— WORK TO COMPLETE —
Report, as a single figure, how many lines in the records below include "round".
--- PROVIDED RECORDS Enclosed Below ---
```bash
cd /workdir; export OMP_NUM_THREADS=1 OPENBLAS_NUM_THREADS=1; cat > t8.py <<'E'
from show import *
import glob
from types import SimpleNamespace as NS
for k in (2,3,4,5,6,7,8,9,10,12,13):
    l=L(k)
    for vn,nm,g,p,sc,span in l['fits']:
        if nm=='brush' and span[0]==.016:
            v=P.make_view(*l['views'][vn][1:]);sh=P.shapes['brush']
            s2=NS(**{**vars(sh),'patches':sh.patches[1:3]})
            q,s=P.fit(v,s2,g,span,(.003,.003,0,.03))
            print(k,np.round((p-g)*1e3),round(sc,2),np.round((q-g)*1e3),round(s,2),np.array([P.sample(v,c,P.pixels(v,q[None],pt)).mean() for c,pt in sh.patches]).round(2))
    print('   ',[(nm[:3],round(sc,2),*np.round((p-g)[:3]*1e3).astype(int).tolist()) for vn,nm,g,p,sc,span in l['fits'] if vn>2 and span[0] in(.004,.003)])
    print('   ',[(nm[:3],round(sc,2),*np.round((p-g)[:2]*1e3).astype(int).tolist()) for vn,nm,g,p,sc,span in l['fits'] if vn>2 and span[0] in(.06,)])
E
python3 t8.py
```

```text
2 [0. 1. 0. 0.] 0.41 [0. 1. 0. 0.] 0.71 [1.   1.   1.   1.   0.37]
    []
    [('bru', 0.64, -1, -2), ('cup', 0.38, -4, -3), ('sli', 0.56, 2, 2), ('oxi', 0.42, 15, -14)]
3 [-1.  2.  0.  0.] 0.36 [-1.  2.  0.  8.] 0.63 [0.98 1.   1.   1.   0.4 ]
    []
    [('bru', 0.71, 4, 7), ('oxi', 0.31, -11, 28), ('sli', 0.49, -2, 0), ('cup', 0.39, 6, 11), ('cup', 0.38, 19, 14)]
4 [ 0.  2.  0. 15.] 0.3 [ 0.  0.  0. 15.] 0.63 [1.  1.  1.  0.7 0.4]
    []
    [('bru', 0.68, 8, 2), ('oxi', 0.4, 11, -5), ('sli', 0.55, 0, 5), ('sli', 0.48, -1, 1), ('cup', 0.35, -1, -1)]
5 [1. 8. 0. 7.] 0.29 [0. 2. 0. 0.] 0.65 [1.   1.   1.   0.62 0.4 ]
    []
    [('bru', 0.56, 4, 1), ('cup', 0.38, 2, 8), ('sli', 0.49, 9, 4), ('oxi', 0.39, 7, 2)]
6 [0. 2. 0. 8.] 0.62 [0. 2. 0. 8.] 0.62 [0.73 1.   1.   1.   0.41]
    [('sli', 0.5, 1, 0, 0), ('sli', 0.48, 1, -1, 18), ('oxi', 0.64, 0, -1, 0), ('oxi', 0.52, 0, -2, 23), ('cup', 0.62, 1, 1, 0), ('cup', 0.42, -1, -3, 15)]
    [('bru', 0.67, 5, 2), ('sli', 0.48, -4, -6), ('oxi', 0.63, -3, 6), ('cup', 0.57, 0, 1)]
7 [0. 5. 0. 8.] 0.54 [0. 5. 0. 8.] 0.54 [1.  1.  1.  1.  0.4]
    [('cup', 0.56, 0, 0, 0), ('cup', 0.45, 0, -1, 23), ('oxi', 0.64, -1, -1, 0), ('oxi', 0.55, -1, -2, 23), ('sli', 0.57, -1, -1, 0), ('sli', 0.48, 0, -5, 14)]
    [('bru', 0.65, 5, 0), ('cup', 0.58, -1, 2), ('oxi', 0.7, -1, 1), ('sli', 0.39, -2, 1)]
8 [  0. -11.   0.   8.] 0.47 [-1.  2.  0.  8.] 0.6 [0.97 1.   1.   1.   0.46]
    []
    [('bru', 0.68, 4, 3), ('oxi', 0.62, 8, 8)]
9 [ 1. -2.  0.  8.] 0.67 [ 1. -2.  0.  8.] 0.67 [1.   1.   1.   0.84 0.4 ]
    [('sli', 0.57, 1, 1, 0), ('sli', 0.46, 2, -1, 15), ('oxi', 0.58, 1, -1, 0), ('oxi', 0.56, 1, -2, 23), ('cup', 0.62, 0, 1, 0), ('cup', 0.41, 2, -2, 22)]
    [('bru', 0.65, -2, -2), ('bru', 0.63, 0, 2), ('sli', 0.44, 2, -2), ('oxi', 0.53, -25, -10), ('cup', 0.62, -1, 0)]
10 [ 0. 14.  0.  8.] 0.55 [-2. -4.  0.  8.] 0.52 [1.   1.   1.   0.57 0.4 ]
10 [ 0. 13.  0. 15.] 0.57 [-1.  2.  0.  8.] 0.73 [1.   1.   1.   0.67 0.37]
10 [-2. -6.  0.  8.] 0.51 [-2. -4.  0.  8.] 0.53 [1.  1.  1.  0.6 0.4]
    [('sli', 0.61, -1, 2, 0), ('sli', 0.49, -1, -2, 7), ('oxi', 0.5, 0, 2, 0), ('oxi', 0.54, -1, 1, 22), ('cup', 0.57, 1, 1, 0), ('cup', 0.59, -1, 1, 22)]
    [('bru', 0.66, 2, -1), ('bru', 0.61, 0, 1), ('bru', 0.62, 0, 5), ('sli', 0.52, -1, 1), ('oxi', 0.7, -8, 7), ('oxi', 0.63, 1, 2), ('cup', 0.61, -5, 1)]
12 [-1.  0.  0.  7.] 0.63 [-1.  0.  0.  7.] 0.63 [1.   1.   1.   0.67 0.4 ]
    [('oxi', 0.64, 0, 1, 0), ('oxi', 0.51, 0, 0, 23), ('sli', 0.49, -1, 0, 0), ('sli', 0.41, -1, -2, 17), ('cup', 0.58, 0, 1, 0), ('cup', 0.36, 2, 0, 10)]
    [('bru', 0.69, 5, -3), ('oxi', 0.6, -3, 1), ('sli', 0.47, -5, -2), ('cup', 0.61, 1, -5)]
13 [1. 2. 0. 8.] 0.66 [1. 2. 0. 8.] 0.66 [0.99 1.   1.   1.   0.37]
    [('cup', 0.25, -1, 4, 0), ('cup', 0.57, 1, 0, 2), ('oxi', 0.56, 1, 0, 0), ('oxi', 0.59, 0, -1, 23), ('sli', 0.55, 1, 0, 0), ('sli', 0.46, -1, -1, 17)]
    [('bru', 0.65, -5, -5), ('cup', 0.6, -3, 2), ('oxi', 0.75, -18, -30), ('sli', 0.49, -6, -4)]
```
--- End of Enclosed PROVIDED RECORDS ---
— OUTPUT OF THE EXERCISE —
3